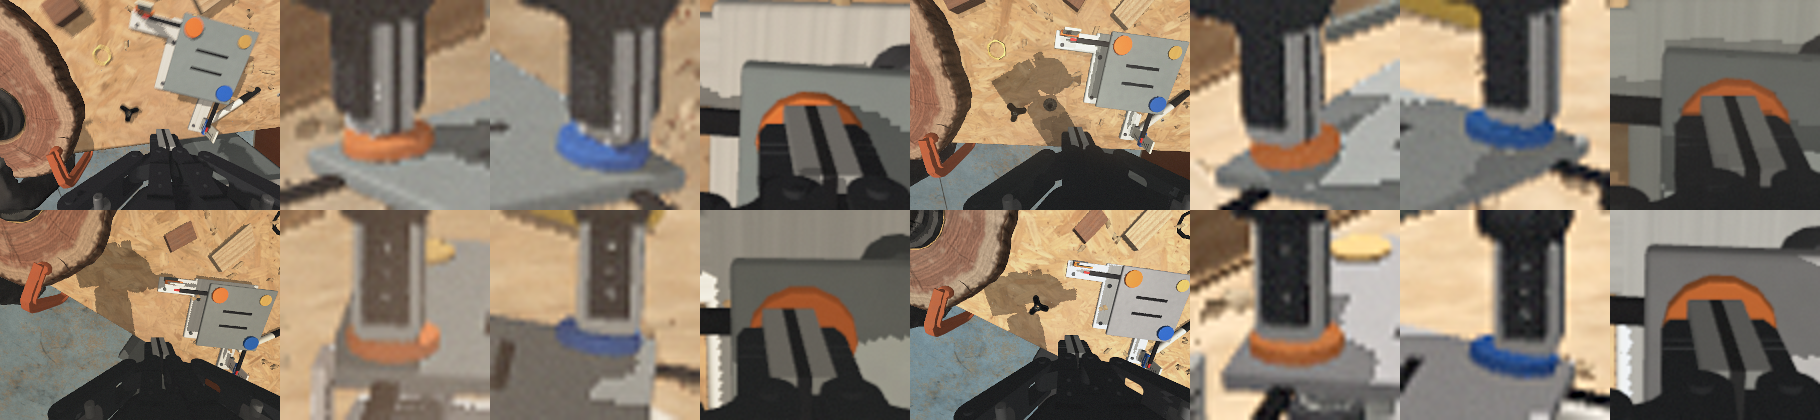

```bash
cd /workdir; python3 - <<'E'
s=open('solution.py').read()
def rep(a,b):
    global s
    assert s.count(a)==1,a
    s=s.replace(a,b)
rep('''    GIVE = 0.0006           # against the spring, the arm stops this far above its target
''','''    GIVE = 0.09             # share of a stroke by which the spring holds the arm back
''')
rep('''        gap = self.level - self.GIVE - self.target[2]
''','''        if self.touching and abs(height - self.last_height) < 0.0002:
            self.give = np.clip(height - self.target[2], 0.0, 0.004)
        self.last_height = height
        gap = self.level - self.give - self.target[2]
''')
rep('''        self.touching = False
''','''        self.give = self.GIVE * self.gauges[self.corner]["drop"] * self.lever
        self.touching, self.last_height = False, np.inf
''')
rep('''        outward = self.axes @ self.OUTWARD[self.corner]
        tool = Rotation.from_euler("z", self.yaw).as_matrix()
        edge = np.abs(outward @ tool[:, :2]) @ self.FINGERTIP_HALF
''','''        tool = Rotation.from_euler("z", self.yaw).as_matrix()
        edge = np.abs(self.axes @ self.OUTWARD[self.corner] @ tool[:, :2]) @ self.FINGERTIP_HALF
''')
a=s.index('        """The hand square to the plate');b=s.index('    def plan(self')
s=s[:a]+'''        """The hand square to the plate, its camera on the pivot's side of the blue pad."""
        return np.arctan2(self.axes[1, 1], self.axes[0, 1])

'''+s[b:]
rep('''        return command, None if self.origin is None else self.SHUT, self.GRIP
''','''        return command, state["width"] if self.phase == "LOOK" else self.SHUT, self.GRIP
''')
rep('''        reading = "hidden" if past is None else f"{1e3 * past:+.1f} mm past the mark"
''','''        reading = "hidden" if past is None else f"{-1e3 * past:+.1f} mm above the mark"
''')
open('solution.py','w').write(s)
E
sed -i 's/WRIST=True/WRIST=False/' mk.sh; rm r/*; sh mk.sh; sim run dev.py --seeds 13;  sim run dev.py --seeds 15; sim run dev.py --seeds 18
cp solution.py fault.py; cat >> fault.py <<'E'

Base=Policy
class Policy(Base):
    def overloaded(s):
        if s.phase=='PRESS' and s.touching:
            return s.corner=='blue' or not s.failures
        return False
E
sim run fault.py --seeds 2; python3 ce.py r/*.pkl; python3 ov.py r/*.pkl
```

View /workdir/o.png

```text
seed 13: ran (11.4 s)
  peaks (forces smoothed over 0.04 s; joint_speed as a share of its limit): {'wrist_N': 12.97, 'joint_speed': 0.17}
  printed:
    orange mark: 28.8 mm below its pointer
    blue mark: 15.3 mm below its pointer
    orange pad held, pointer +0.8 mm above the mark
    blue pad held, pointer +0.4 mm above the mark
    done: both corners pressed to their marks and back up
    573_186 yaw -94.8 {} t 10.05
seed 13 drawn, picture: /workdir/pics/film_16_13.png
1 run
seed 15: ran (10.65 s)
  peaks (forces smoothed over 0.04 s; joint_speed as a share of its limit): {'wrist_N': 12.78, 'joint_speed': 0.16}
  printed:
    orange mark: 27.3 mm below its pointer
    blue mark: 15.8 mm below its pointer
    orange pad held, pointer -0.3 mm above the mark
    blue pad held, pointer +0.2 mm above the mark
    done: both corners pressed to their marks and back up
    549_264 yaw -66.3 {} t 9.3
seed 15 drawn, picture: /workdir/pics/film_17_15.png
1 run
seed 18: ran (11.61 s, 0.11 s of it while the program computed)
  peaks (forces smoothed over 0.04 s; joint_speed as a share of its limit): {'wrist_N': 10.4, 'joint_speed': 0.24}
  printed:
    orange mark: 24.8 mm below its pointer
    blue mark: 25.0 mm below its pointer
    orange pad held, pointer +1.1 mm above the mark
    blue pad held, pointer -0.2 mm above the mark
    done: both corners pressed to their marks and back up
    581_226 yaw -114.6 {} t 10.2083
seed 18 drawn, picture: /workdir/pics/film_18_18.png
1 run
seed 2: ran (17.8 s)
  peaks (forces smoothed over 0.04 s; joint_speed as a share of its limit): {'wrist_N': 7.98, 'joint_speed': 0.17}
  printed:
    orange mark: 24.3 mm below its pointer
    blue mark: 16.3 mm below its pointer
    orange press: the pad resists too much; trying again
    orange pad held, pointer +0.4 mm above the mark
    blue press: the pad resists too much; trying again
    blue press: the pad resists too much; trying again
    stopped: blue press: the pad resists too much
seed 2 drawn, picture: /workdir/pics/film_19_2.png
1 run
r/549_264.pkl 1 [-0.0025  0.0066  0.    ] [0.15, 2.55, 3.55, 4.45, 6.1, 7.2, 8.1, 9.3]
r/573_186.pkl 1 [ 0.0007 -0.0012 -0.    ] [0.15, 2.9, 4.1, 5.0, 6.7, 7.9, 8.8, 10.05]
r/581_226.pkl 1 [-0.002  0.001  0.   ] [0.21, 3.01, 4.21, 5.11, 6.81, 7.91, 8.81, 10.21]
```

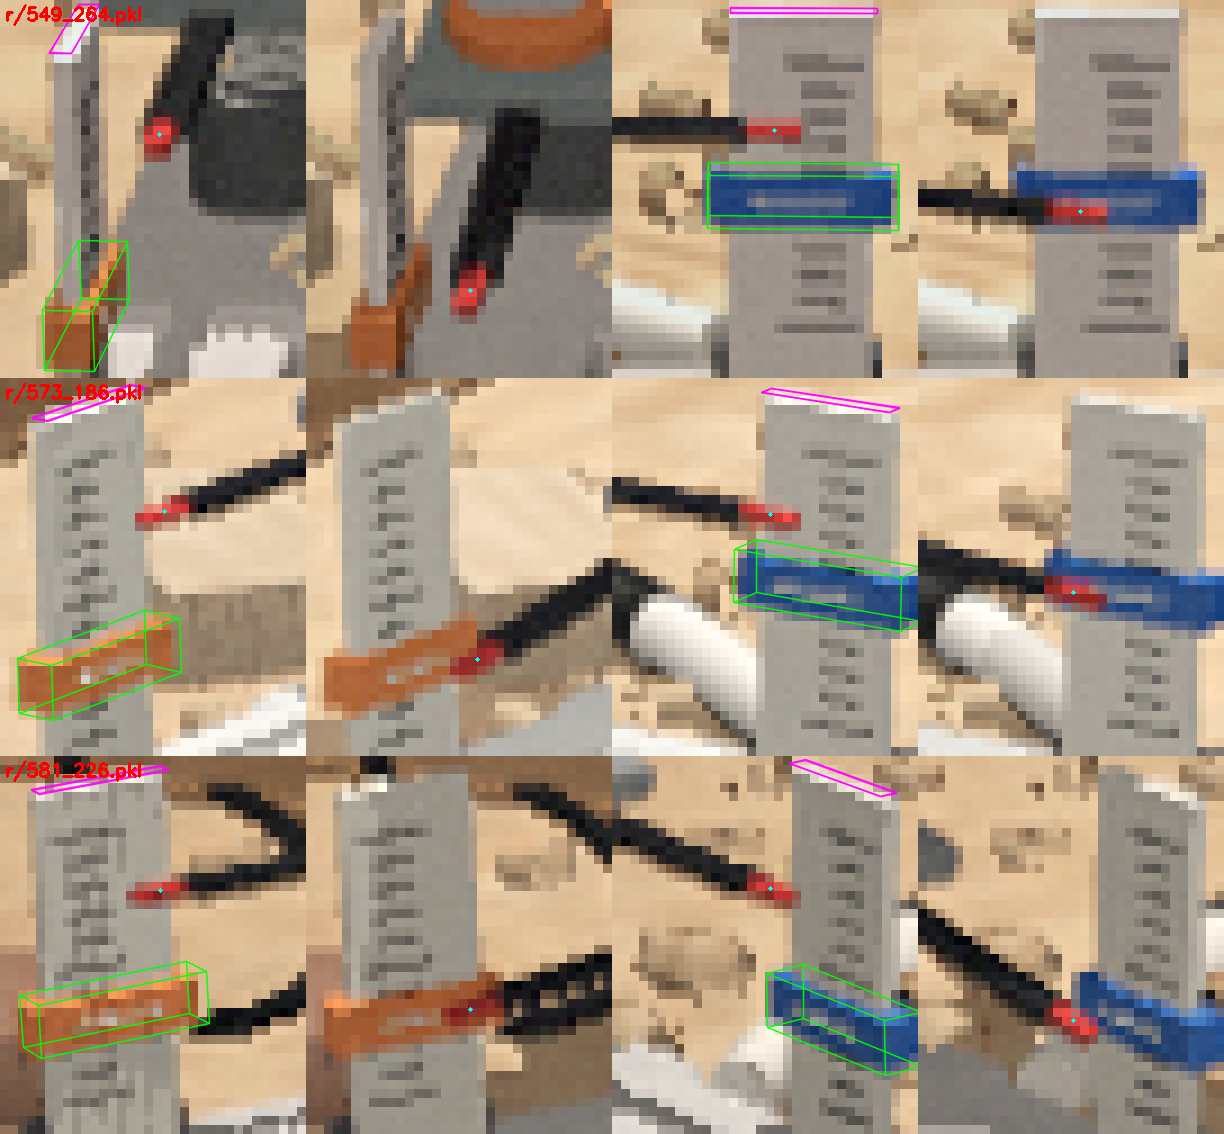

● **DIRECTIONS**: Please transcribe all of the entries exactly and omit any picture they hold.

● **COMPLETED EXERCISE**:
```bash
cd /workdir; python3 - <<'E'
s=open('solution.py').read()
def rep(a,b):
    global s
    assert s.count(a)==1,a
    s=s.replace(a,b)
rep('''    GIVE = 0.0006           # against the spring, the arm stops this far above its target
''','''    GIVE = 0.09             # share of a stroke by which the spring holds the arm back
''')
rep('''        gap = self.level - self.GIVE - self.target[2]
''','''        if self.touching and abs(height - self.last_height) < 0.0002:
            self.give = np.clip(height - self.target[2], 0.0, 0.004)
        self.last_height = height
        gap = self.level - self.give - self.target[2]
''')
rep('''        self.touching = False
''','''        self.give = self.GIVE * self.gauges[self.corner]["drop"] * self.lever
        self.touching, self.last_height = False, np.inf
''')
rep('''        outward = self.axes @ self.OUTWARD[self.corner]
        tool = Rotation.from_euler("z", self.yaw).as_matrix()
        edge = np.abs(outward @ tool[:, :2]) @ self.FINGERTIP_HALF
''','''        tool = Rotation.from_euler("z", self.yaw).as_matrix()
        edge = np.abs(self.axes @ self.OUTWARD[self.corner] @ tool[:, :2]) @ self.FINGERTIP_HALF
''')
a=s.index('        """The hand square to the plate');b=s.index('    def plan(self')
s=s[:a]+'''        """The hand square to the plate, its camera on the pivot's side of the blue pad."""
        return np.arctan2(self.axes[1, 1], self.axes[0, 1])

'''+s[b:]
rep('''        return command, None if self.origin is None else self.SHUT, self.GRIP
''','''        return command, state["width"] if self.phase == "LOOK" else self.SHUT, self.GRIP
''')
rep('''        reading = "hidden" if past is None else f"{1e3 * past:+.1f} mm past the mark"
''','''        reading = "hidden" if past is None else f"{-1e3 * past:+.1f} mm above the mark"
''')
open('solution.py','w').write(s)
E
sed -i 's/WRIST=True/WRIST=False/' mk.sh; rm r/*; sh mk.sh; sim run dev.py --seeds 13;  sim run dev.py --seeds 15; sim run dev.py --seeds 18
cp solution.py fault.py; cat >> fault.py <<'E'

Base=Policy
class Policy(Base):
    def overloaded(s):
        if s.phase=='PRESS' and s.touching:
            return s.corner=='blue' or not s.failures
        return False
E
sim run fault.py --seeds 2; python3 ce.py r/*.pkl; python3 ov.py r/*.pkl
```

View /workdir/o.png

```text
seed 13: ran (11.4 s)
  peaks (forces smoothed over 0.04 s; joint_speed as a share of its limit): {'wrist_N': 12.97, 'joint_speed': 0.17}
  printed:
    orange mark: 28.8 mm below its pointer
    blue mark: 15.3 mm below its pointer
    orange pad held, pointer +0.8 mm above the mark
    blue pad held, pointer +0.4 mm above the mark
    done: both corners pressed to their marks and back up
    573_186 yaw -94.8 {} t 10.05
seed 13 drawn, picture: /workdir/pics/film_16_13.png
1 run
seed 15: ran (10.65 s)
  peaks (forces smoothed over 0.04 s; joint_speed as a share of its limit): {'wrist_N': 12.78, 'joint_speed': 0.16}
  printed:
    orange mark: 27.3 mm below its pointer
    blue mark: 15.8 mm below its pointer
    orange pad held, pointer -0.3 mm above the mark
    blue pad held, pointer +0.2 mm above the mark
    done: both corners pressed to their marks and back up
    549_264 yaw -66.3 {} t 9.3
seed 15 drawn, picture: /workdir/pics/film_17_15.png
1 run
seed 18: ran (11.61 s, 0.11 s of it while the program computed)
  peaks (forces smoothed over 0.04 s; joint_speed as a share of its limit): {'wrist_N': 10.4, 'joint_speed': 0.24}
  printed:
    orange mark: 24.8 mm below its pointer
    blue mark: 25.0 mm below its pointer
    orange pad held, pointer +1.1 mm above the mark
    blue pad held, pointer -0.2 mm above the mark
    done: both corners pressed to their marks and back up
    581_226 yaw -114.6 {} t 10.2083
seed 18 drawn, picture: /workdir/pics/film_18_18.png
1 run
seed 2: ran (17.8 s)
  peaks (forces smoothed over 0.04 s; joint_speed as a share of its limit): {'wrist_N': 7.98, 'joint_speed': 0.17}
  printed:
    orange mark: 24.3 mm below its pointer
    blue mark: 16.3 mm below its pointer
    orange press: the pad resists too much; trying again
    orange pad held, pointer +0.4 mm above the mark
    blue press: the pad resists too much; trying again
    blue press: the pad resists too much; trying again
    stopped: blue press: the pad resists too much
seed 2 drawn, picture: /workdir/pics/film_19_2.png
1 run
r/549_264.pkl 1 [-0.0025  0.0066  0.    ] [0.15, 2.55, 3.55, 4.45, 6.1, 7.2, 8.1, 9.3]
r/573_186.pkl 1 [ 0.0007 -0.0012 -0.    ] [0.15, 2.9, 4.1, 5.0, 6.7, 7.9, 8.8, 10.05]
r/581_226.pkl 1 [-0.002  0.001  0.   ] [0.21, 3.01, 4.21, 5.11, 6.81, 7.91, 8.81, 10.21]
```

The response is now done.